Stress-reducing psychological intervention helps to increase survival and quality of life among women with recurrent breast cancer over the long-term, according to results of a Phase III study published in Clinical Cancer Research, a journal of the American Association for Cancer Research.
"Patients in the intervention arm evidenced significant emotional improvement and more favorable immune responses in the year following recurrence diagnosis. In contrast, stress remained unabated and immunity significantly declined in the assessment-only group," said lead researcher Barbara L. Andersen, Ph.D., professor in the department of psychology at the Ohio State University, Columbus, and a researcher at the Ohio State University Comprehensive Cancer Center -- James Cancer Hospital and Solove Research Institute.
Psychological stress leads to disruptions in quality of life, health behaviors and immunity, all of which contribute to poorer health outcomes.

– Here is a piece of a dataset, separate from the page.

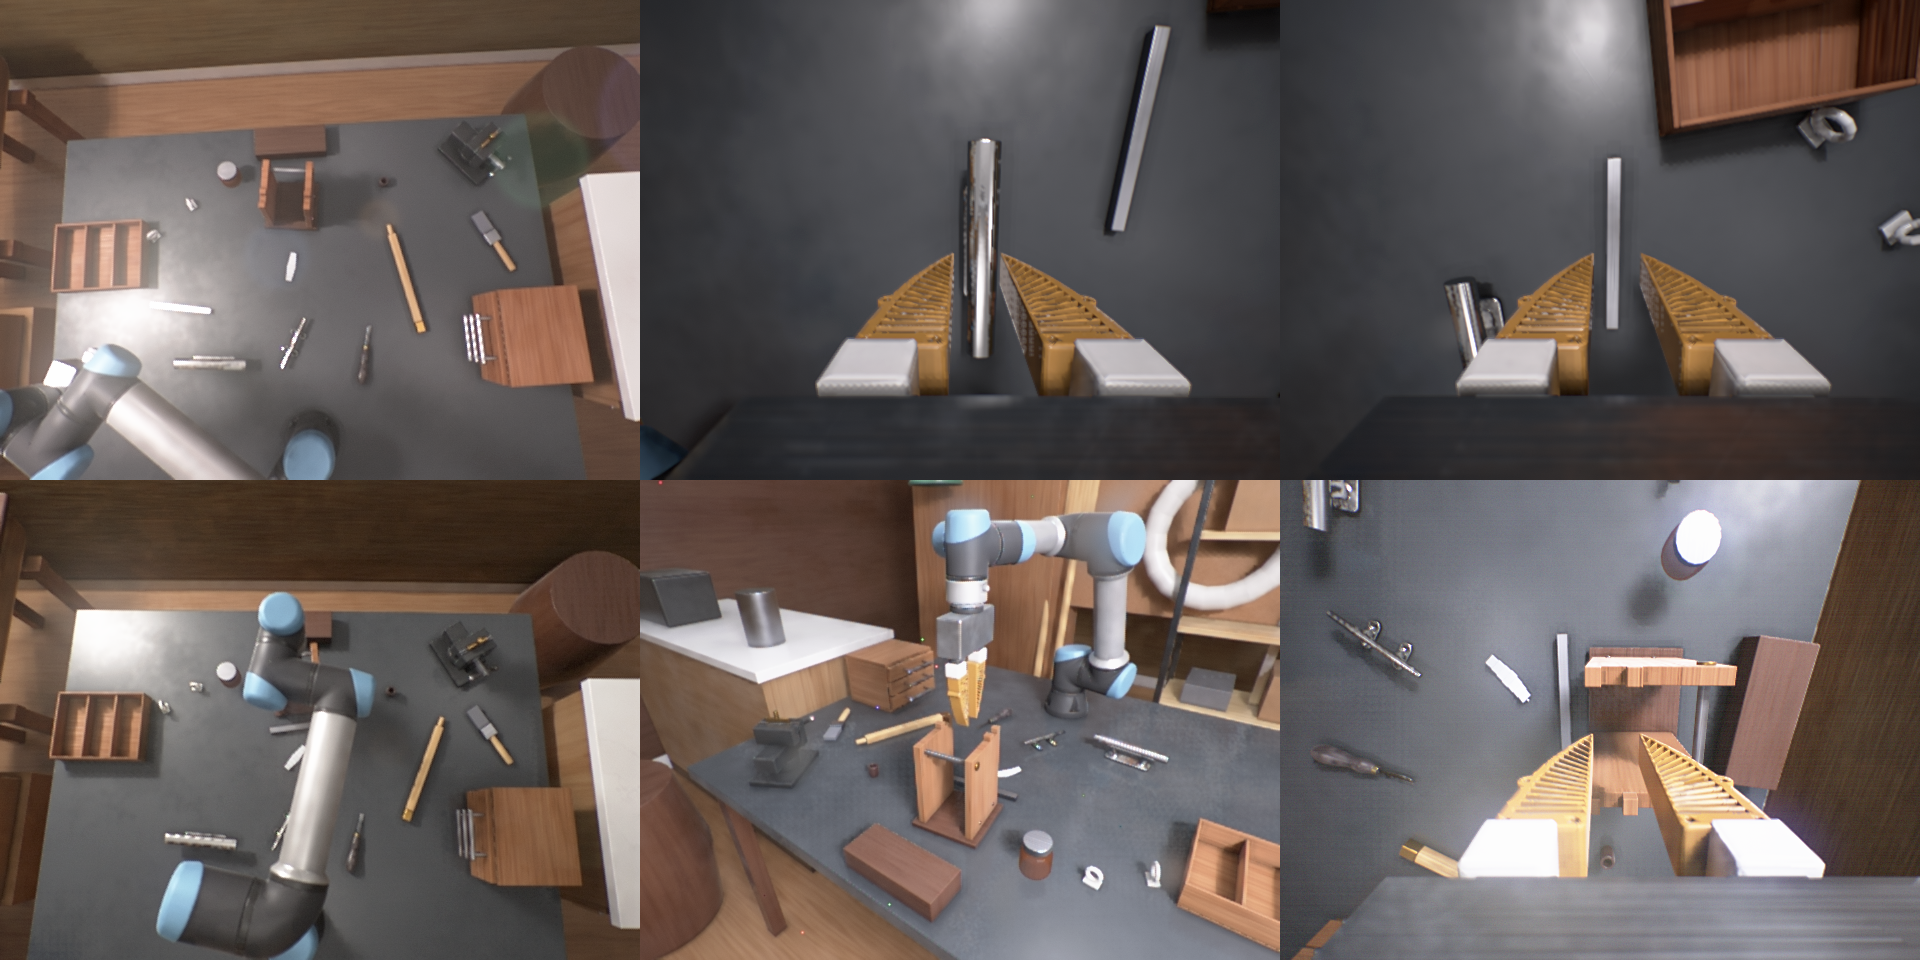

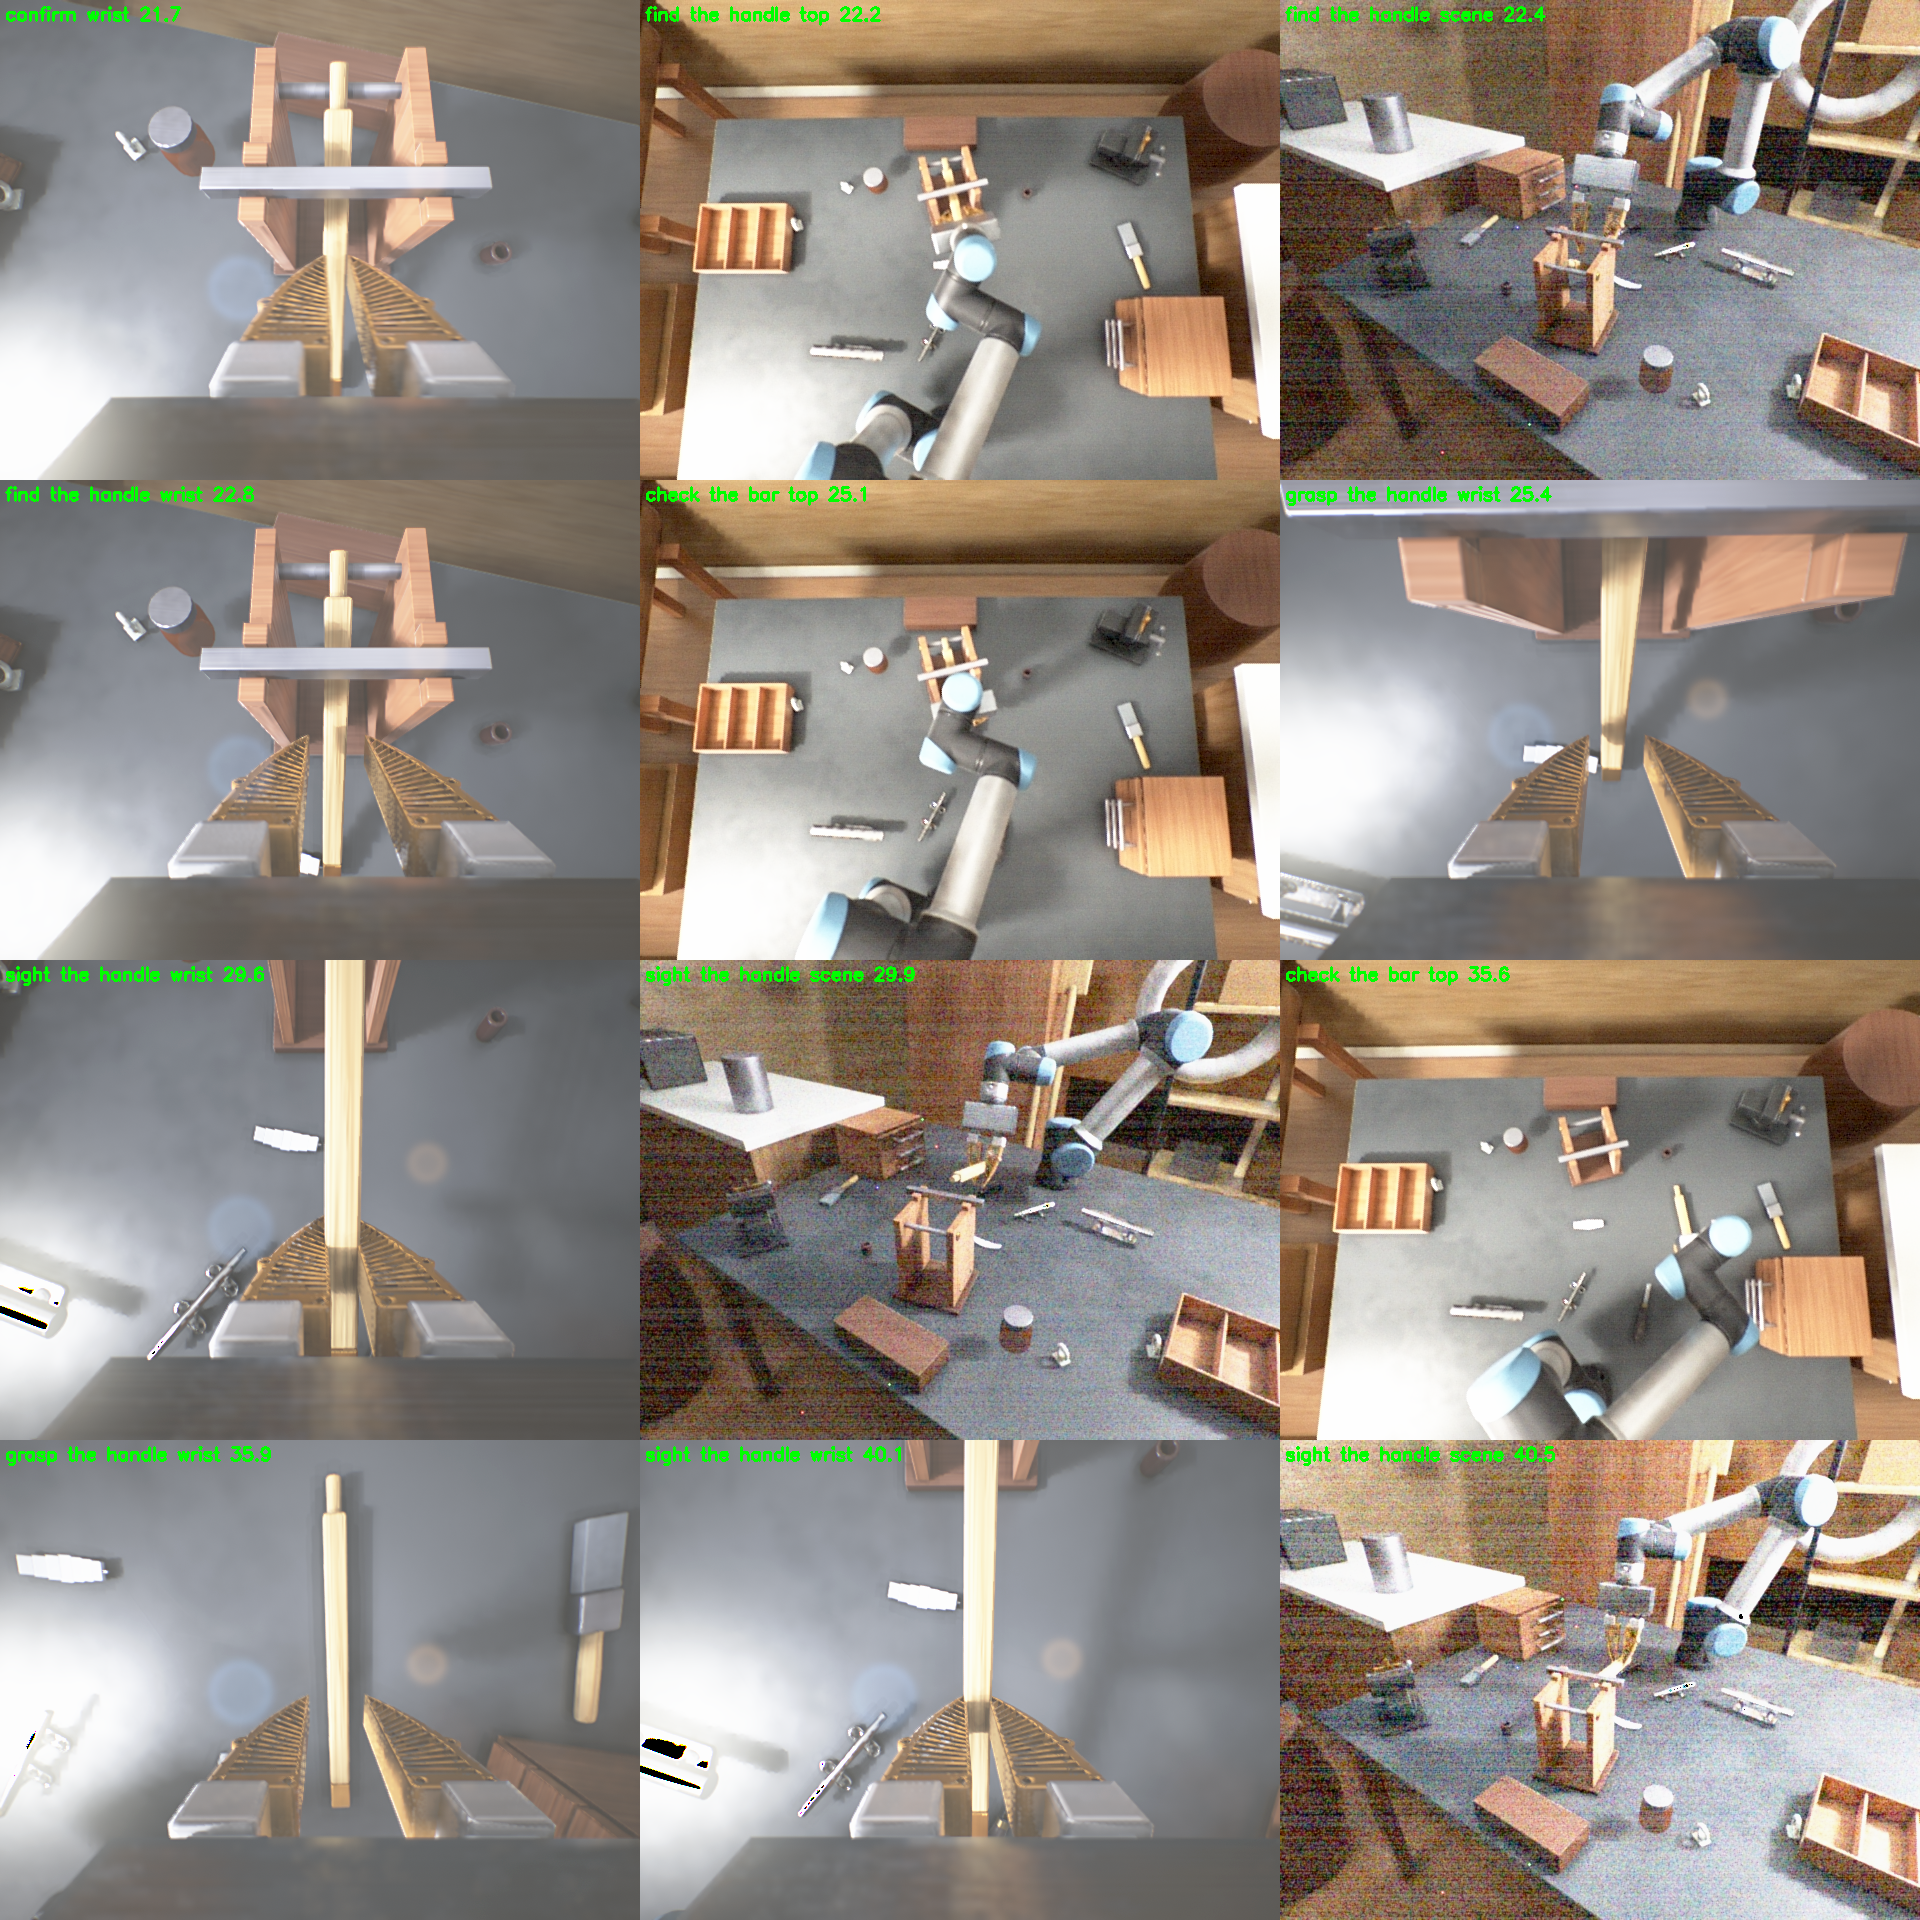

In a previously conducted study, The Stress and Immunity Breast Cancer Project, Andersen and colleagues reported that after an average of 11 years of follow-up, women who received psychological intervention had a 45 percent reduced risk of breast cancer recurrence, demonstrating positive effects. For this follow-up, they tested the same hypothesis with the endpoint being death from breast cancer.
Participants included 227 women with newly diagnosed Stage II or III breast cancer; they were randomized to receive a psychological intervention or assessment only. Psychological intervention included the following clinical objectives for patients: understand the nature of cancer stress; learn tangible ways to reduce stress and improve quality of life; maintain adherence and follow-up to cancer care; enhance communication with medical care providers; increase well-being during treatment, facilitate recovery and improve overall health.
During follow-up, 62 women were diagnosed with recurrent breast cancer. After recurrence, women who had earlier received the psychological intervention had a 59 percent reduction in the risk of dying of breast cancer.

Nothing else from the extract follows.